Souls of Black Folk II: The New Jim Crow. April 5, 2016 Category: EventMethodShort
Mass incarceration is undeniably real, and the facts are laid out in Michelle Alexander‘s 2010 book “The New Jim Crow: Mass Incarceration in the Age of Colorblindness.”

But the book is dense and difficult to digest, drowning out data that should serve as a call to action:

  • There are over 2.4 million people imprisoned in the U.S. That’s the most of any country, and has increased over 500 percent since the Nixon administration declared a “war on drugs.”
  • Of those 2.4 million, 60 percent are people of color.
  • 75 percent of people convicted for drug charges are of color.
  • This has resulted in the disenfranchisement of over 2 million people of color — 7.7 percent of black adults, compared to 1.8 percent of non-people of color.

“It’s a guide of factual information for the person who has always felt these things to be true but didn’t have the facts to back it up,” said LaNeshe Miller White, marketing manager at the Painted Bride Art Center. “There’s so many facts in the book to back up the feelings we’ve always had.”
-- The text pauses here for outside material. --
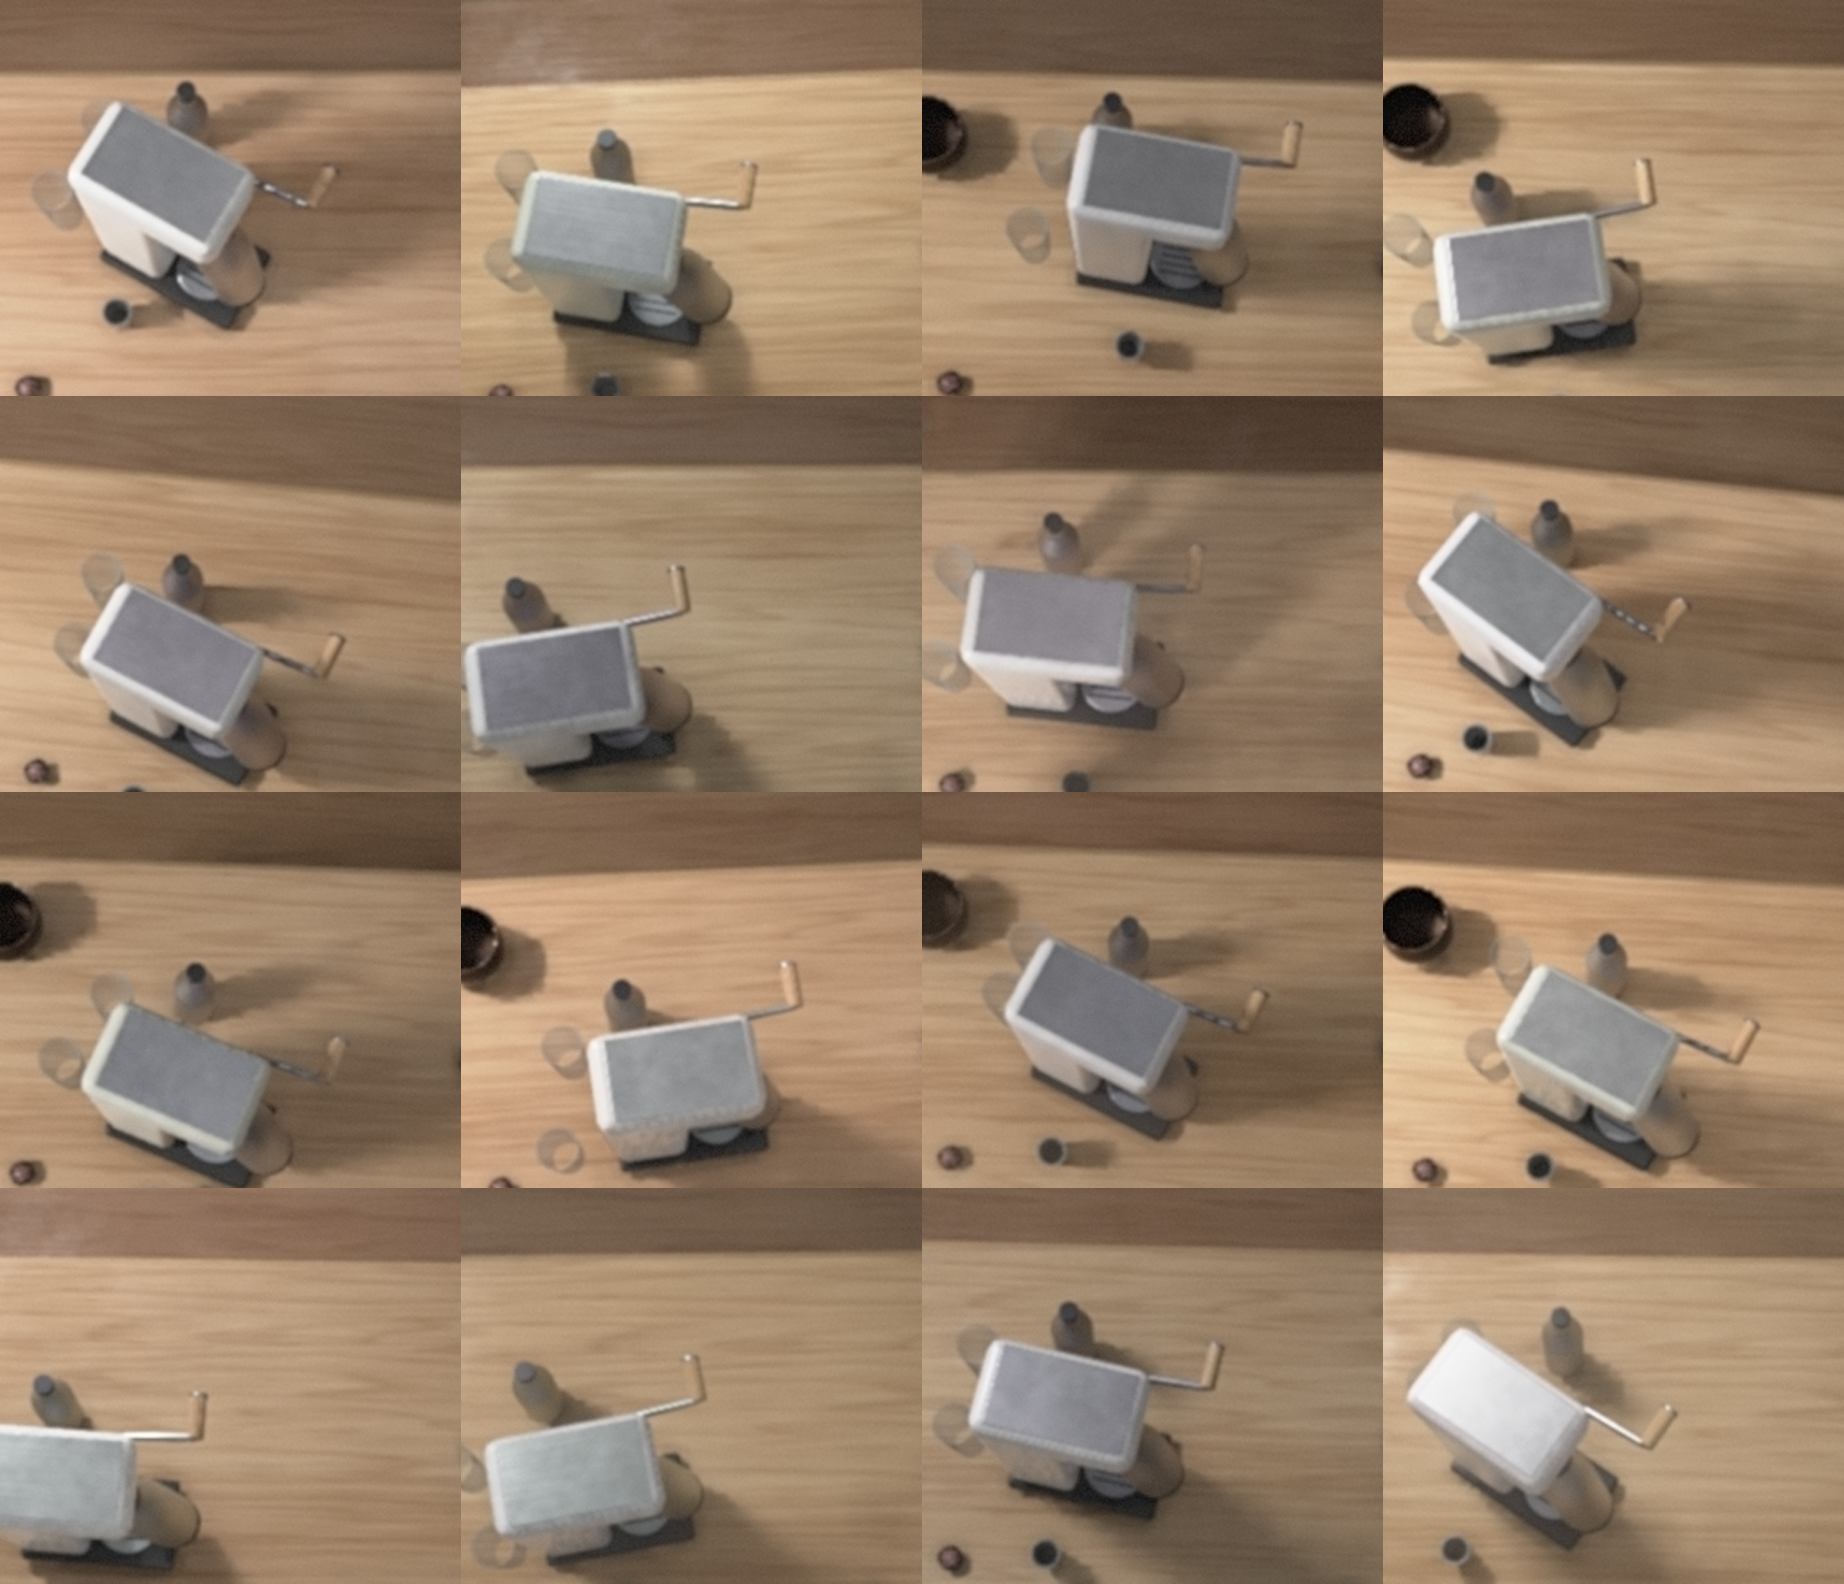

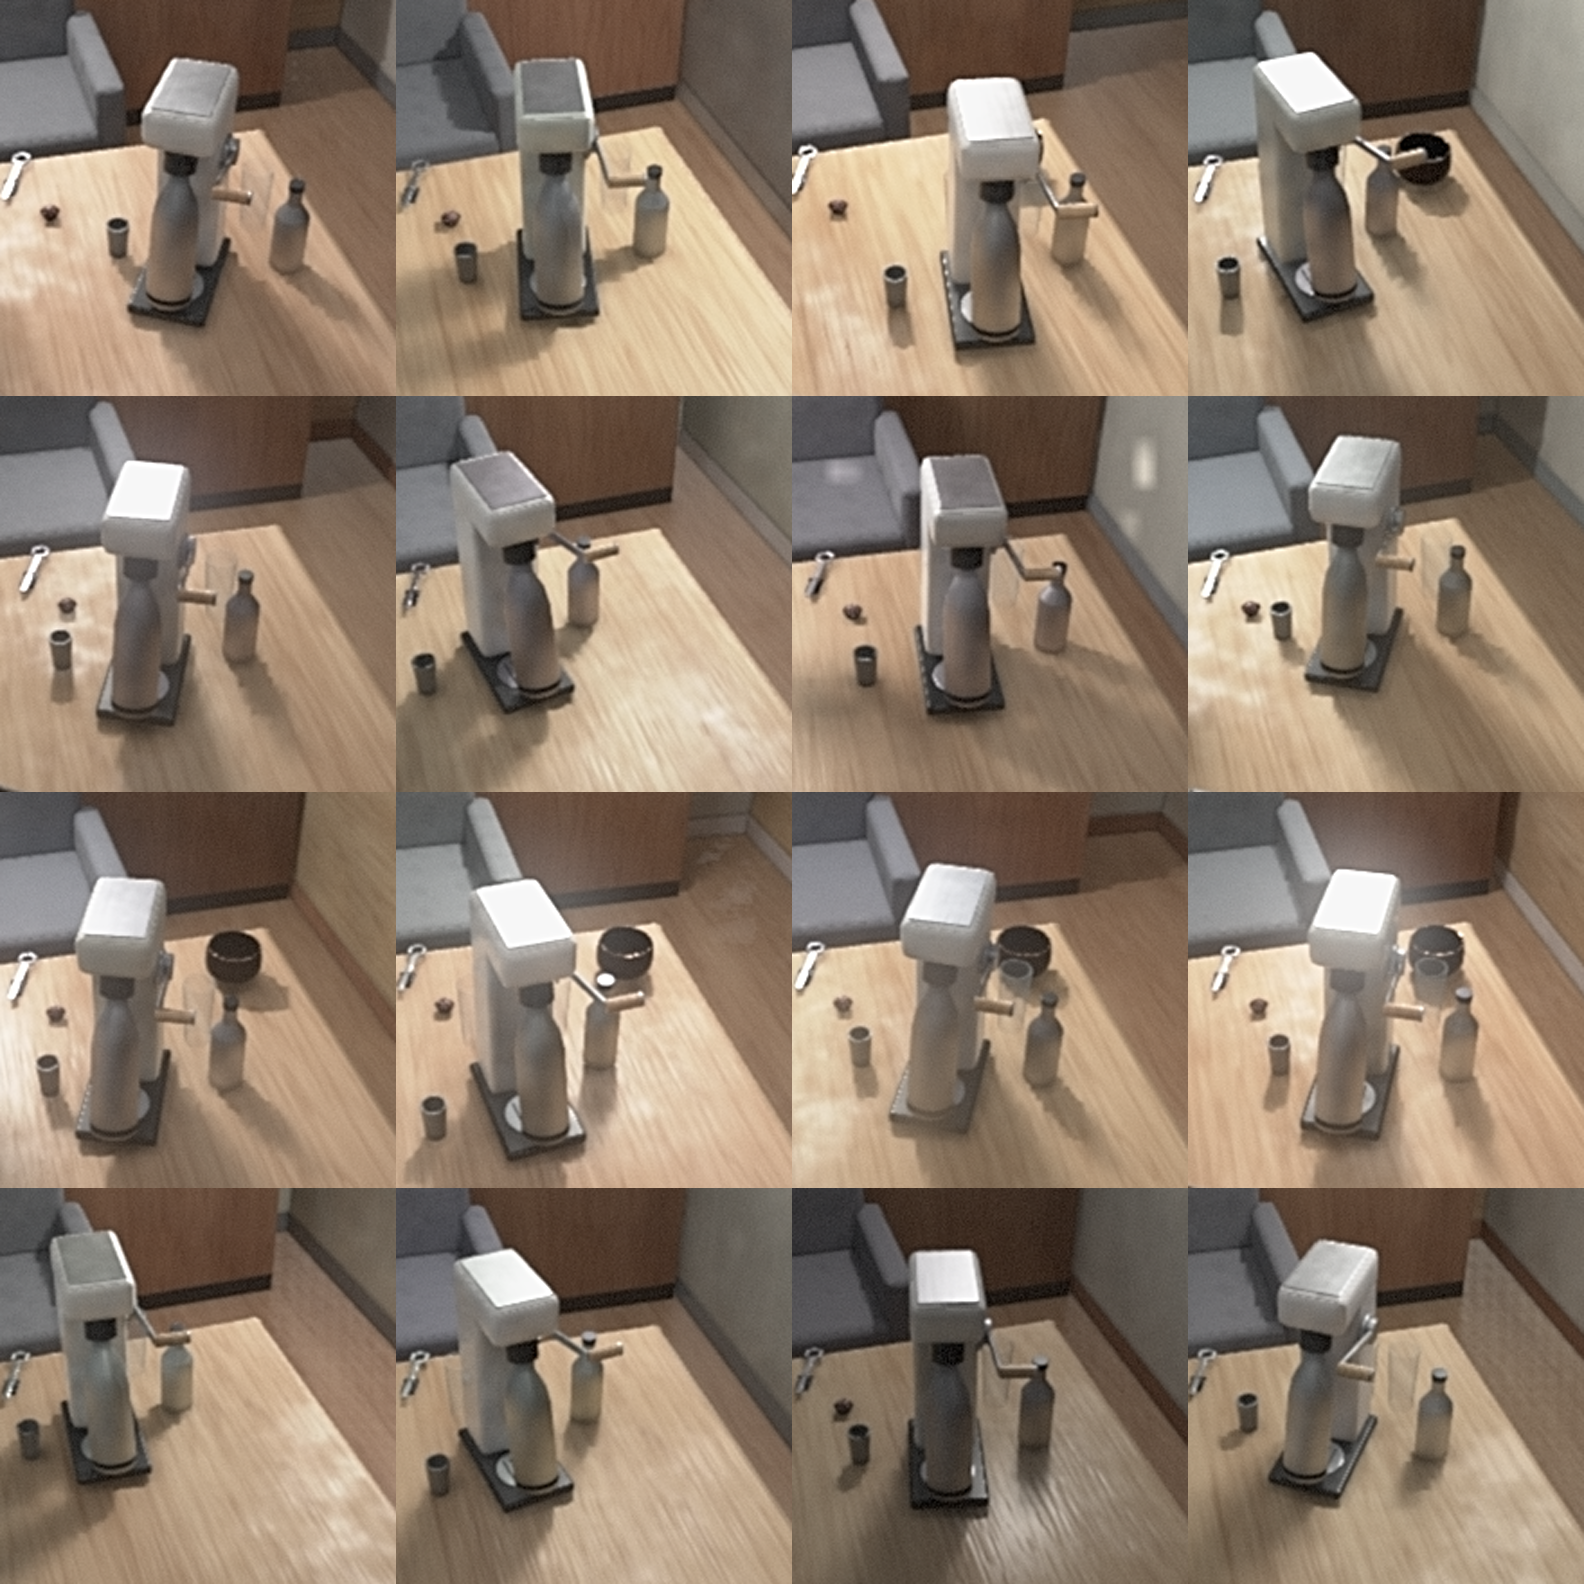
But how do you convey that data in a way that will really stick, rather than just throw a facts sheet in front of someone’s face? That’s what Miller White and a cohort of nine other local artists will be attempting to do at the Painted Bride on April 28 in a continuation of their “Souls of Black Folk” series.
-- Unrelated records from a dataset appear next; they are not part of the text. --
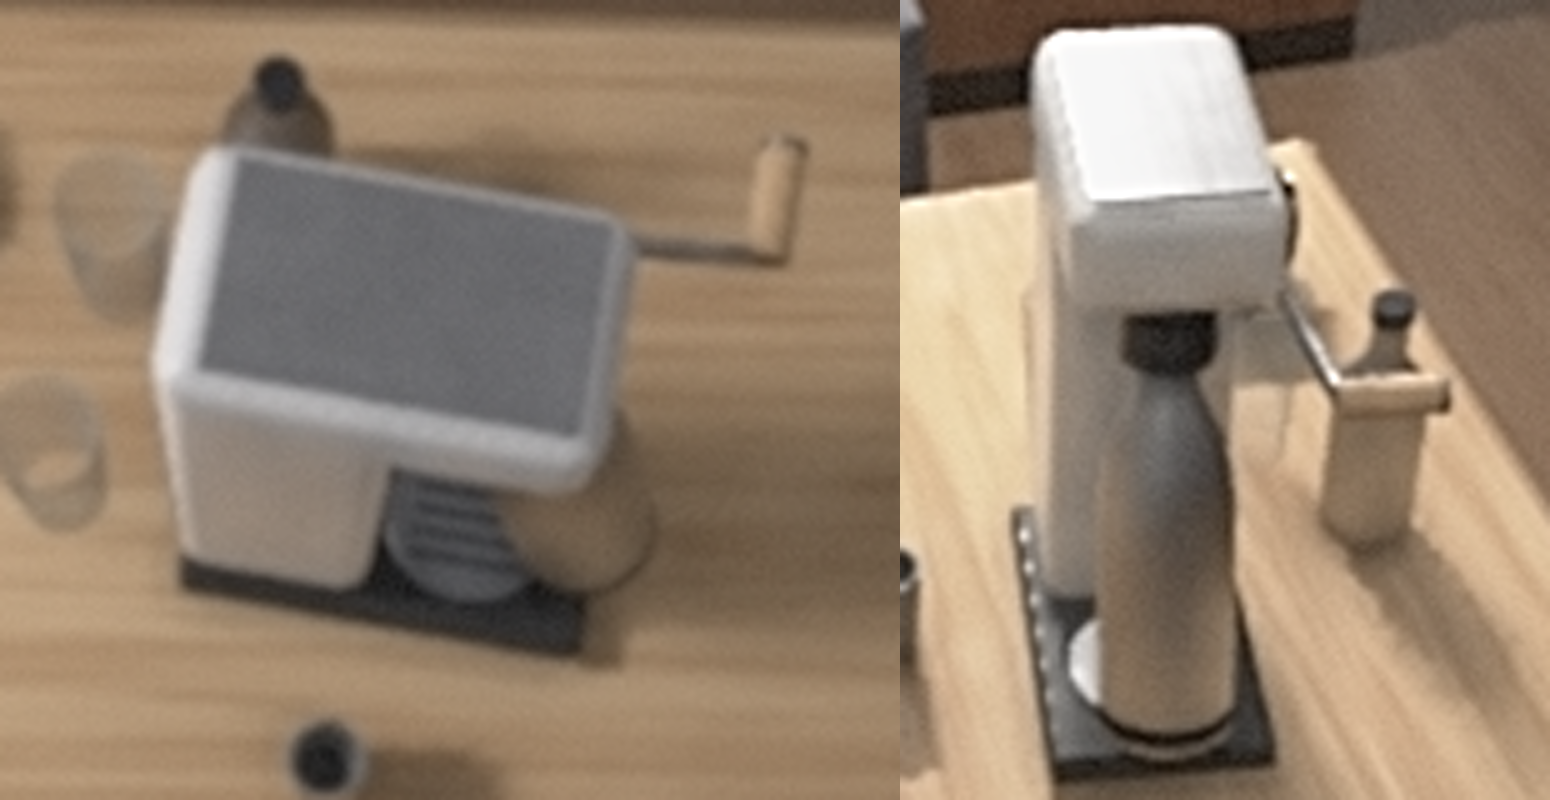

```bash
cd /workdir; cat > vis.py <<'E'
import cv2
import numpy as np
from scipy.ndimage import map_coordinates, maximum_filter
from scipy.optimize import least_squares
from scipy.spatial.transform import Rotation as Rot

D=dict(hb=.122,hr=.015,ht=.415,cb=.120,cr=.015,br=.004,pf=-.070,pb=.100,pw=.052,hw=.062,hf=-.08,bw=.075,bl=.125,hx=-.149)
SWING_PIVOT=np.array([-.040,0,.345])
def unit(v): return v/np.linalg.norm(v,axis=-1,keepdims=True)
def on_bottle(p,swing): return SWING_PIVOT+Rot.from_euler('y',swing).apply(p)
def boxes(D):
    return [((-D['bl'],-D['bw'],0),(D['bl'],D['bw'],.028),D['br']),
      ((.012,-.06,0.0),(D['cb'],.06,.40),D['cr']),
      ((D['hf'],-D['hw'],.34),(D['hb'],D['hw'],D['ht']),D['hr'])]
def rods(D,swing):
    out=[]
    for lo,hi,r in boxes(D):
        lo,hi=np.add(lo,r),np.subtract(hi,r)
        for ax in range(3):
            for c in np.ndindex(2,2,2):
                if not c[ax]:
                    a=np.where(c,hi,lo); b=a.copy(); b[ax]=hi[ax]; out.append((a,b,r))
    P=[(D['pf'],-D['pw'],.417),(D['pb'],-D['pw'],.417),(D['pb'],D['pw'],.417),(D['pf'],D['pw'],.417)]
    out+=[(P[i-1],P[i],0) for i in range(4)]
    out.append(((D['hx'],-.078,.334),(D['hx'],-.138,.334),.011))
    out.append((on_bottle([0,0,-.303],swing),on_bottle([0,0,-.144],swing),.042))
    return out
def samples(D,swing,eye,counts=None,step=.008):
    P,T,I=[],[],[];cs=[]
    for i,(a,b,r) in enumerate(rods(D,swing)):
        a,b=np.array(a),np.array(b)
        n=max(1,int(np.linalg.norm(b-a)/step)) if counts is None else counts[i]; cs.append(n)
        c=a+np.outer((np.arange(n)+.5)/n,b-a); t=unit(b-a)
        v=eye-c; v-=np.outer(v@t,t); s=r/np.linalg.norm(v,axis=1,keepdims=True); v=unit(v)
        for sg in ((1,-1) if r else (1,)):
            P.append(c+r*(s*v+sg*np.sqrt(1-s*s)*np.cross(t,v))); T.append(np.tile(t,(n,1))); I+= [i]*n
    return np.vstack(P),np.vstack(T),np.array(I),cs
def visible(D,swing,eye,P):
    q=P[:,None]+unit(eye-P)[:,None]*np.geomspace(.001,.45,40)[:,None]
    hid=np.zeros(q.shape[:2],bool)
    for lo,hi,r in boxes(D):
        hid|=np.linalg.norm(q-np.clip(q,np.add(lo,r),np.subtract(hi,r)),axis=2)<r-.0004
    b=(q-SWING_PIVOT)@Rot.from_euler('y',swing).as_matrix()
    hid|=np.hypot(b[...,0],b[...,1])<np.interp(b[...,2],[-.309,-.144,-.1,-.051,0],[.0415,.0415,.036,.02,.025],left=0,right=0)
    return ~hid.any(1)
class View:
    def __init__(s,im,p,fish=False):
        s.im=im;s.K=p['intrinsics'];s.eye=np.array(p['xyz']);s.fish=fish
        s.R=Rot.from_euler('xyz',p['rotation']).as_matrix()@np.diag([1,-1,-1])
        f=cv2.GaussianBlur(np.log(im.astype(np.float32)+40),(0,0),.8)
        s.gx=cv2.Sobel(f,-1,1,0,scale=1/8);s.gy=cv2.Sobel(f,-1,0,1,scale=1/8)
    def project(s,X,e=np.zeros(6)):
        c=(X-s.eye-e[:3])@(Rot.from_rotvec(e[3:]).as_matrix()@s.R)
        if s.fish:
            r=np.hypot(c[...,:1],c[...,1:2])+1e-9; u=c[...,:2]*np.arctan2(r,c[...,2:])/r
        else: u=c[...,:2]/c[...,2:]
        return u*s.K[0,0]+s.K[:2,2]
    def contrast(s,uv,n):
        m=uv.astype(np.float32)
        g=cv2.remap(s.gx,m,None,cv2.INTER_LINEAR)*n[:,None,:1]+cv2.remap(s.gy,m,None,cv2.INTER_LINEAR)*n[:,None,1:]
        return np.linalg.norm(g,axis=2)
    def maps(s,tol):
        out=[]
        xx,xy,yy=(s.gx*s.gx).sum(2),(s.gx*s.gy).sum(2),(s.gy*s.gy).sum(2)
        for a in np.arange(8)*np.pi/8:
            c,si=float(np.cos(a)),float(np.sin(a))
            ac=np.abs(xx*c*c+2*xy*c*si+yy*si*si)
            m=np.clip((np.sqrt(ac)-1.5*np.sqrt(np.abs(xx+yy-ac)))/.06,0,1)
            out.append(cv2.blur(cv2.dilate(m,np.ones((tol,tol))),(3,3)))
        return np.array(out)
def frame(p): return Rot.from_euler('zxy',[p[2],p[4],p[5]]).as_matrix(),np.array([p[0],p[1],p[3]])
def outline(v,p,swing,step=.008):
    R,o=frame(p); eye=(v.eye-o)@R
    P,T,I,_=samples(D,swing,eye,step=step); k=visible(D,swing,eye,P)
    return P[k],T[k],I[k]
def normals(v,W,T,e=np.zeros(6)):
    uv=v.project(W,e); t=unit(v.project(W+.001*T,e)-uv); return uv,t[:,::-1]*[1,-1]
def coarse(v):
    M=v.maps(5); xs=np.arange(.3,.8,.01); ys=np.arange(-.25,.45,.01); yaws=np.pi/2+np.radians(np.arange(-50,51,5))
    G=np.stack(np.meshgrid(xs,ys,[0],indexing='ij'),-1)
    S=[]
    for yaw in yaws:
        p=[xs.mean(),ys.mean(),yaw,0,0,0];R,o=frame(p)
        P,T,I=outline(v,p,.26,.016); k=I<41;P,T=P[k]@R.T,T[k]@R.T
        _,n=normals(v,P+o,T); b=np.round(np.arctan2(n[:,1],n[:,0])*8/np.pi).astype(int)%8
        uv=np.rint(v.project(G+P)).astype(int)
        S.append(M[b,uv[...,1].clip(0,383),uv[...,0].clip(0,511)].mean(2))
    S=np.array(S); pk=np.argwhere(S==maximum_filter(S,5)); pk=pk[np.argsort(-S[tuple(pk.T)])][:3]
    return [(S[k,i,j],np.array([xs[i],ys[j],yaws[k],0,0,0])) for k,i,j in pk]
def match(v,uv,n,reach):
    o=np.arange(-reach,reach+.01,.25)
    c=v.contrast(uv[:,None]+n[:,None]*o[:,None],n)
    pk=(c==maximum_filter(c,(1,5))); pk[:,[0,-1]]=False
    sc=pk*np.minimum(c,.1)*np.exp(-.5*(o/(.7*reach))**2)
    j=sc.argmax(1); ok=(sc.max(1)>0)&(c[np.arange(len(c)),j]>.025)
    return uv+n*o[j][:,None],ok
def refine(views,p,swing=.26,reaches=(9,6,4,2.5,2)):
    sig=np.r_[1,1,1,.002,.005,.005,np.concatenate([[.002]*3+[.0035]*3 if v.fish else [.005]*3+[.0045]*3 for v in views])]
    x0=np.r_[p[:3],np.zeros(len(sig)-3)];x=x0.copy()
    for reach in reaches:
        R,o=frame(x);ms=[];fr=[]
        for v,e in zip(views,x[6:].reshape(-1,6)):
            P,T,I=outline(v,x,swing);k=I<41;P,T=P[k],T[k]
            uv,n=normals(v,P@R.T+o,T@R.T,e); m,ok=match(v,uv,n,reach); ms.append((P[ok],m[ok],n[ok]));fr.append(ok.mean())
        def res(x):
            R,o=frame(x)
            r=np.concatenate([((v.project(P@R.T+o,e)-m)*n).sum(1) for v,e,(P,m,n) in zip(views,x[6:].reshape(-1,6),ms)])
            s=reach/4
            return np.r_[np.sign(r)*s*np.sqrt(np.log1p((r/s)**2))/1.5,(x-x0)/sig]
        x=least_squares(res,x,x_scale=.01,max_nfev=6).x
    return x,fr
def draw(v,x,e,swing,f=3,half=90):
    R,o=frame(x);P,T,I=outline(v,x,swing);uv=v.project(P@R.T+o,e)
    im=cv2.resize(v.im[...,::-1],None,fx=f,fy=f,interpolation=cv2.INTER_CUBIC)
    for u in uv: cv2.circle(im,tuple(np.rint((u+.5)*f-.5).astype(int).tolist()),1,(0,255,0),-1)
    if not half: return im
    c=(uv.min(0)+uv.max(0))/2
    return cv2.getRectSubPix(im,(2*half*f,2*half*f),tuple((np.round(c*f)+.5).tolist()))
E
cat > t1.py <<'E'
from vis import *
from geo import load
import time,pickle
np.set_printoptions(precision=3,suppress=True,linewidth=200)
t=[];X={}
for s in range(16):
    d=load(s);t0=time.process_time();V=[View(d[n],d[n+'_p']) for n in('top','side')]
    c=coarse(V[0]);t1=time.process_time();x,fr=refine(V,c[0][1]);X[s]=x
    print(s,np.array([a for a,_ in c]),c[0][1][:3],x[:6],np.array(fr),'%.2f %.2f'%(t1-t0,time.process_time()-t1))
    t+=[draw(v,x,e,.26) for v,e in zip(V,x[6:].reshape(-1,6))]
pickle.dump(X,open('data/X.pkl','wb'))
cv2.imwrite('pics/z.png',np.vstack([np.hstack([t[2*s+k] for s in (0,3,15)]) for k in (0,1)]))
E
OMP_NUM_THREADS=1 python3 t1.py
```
The medium is a talk show format that will enable the multidisciplinary group of artists — playwrights, digital artists, spoken word poets and more — to present their work in one cohesive night.

“It’s important to be able to give this factual information in an artistic way where we can teach people that there are facts behind this,” said Miller White. “This is like a Michael and Kelly kind of talk show.”

Tickets

Attendees can expect a diverse range of performances that articulate the factual severity of the New Jim Crow.

“It’s not just prison, but traffic stops up to prison and beyond that,” Miller White said. “It’s what happens once you’re released — the things that go on your record even if you were never convicted.”